A growth mindset, on the other hand, is shown by statements such as “Anyone can change their health/fitness”, or “You can improve your health/fitness by learning new things.”

This makes me think of the pull up bar down at beautiful Burleigh beach, where I often see people effortlessly pulling themselves up. I would love to be able do a pull up one day, but I’m not there yet – notice the “yet”.

Set backs

We also talked about set backs and resilience, and overcoming these. Having a set back is pretty human, and the key is not to see it as terminal, but temporary, and be curious about what was going on for you before it. You could think about it like a little glitch that happened.

Another one that came up was negative self talk – what are you saying to yourself? Often clients tell me they say such things to themselves as “You’re useless”, “You can’t do it”. Sooo harsh. Would you say those things to anyone else?

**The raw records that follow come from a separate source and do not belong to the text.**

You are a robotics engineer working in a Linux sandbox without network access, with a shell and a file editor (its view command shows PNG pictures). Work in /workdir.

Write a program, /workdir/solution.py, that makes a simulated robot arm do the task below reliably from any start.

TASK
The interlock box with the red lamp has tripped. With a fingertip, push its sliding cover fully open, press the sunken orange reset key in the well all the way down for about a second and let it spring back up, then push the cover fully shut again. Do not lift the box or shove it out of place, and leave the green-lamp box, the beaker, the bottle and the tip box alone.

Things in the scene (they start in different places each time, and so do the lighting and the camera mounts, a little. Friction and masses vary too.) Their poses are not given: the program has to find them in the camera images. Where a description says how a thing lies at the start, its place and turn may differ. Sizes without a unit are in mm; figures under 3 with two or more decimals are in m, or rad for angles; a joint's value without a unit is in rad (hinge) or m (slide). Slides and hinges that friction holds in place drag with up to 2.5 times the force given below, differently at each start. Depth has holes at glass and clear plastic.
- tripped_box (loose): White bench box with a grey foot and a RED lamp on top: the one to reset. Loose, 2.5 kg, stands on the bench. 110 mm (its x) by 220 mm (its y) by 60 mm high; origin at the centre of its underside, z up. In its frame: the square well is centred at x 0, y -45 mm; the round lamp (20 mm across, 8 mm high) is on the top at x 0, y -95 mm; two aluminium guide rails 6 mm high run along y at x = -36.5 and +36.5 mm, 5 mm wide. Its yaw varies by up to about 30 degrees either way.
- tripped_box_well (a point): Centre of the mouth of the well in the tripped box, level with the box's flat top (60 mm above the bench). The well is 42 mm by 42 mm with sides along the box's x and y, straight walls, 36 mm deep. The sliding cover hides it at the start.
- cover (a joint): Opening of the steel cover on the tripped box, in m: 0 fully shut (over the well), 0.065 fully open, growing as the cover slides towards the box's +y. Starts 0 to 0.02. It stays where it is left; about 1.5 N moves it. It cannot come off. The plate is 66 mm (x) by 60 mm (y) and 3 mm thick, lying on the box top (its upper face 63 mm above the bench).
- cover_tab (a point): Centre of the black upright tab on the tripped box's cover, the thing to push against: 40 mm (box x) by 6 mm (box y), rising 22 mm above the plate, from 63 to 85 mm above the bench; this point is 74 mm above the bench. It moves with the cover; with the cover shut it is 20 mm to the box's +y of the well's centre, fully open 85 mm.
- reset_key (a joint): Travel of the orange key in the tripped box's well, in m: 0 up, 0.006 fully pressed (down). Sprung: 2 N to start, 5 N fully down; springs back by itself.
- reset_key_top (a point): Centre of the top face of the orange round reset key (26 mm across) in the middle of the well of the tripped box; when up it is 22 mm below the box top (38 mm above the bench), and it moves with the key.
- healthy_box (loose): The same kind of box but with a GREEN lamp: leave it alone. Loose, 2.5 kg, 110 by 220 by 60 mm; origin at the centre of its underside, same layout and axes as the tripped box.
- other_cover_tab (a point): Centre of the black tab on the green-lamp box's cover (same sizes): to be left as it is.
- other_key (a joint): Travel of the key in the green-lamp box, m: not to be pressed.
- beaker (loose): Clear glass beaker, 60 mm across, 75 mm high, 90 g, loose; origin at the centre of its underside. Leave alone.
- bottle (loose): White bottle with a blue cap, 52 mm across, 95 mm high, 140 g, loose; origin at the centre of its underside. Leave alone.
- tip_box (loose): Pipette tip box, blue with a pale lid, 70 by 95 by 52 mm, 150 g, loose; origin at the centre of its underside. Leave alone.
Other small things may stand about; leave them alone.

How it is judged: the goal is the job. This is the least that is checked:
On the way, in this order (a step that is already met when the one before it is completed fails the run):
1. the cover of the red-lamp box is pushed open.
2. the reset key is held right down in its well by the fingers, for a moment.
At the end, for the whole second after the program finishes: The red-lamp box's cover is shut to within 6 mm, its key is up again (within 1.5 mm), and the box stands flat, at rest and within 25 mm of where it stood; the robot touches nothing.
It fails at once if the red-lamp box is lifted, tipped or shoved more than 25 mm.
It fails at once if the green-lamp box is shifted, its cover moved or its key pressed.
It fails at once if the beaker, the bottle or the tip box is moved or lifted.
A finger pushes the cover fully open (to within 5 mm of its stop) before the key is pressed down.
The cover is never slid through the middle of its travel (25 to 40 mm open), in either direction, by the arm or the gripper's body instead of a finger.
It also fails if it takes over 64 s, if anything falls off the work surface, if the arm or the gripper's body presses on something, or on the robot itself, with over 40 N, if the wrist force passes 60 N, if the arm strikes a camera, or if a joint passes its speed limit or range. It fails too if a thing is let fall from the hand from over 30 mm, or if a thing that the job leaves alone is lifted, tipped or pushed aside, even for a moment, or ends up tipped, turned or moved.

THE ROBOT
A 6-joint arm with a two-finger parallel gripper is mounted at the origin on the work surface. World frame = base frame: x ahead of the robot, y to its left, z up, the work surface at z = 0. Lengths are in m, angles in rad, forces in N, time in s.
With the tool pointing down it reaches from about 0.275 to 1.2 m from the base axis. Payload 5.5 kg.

To finish off, we discussed eating mindfully as opposed to eating mindlessly.

Eating mindfully means:
  • Listening to your body, and stopping when you are full, instead of eating past full and ignoring your body’s signals.
  • Eating when our bodies tell us to eat, for example our tummy may growl or we feel feel a bit weak, instead of being dictated to by emotions such as when we are feeling sad or lonely.
  • Eating with others, at a set time and place and not alone, at a random place.
  • Eating nutritionally healthy foods as opposed to emotionally comforting foods.
  • Eating, just eating – not multi-tasking while we are doing it.


Taking care of your mind means your body will generally follow.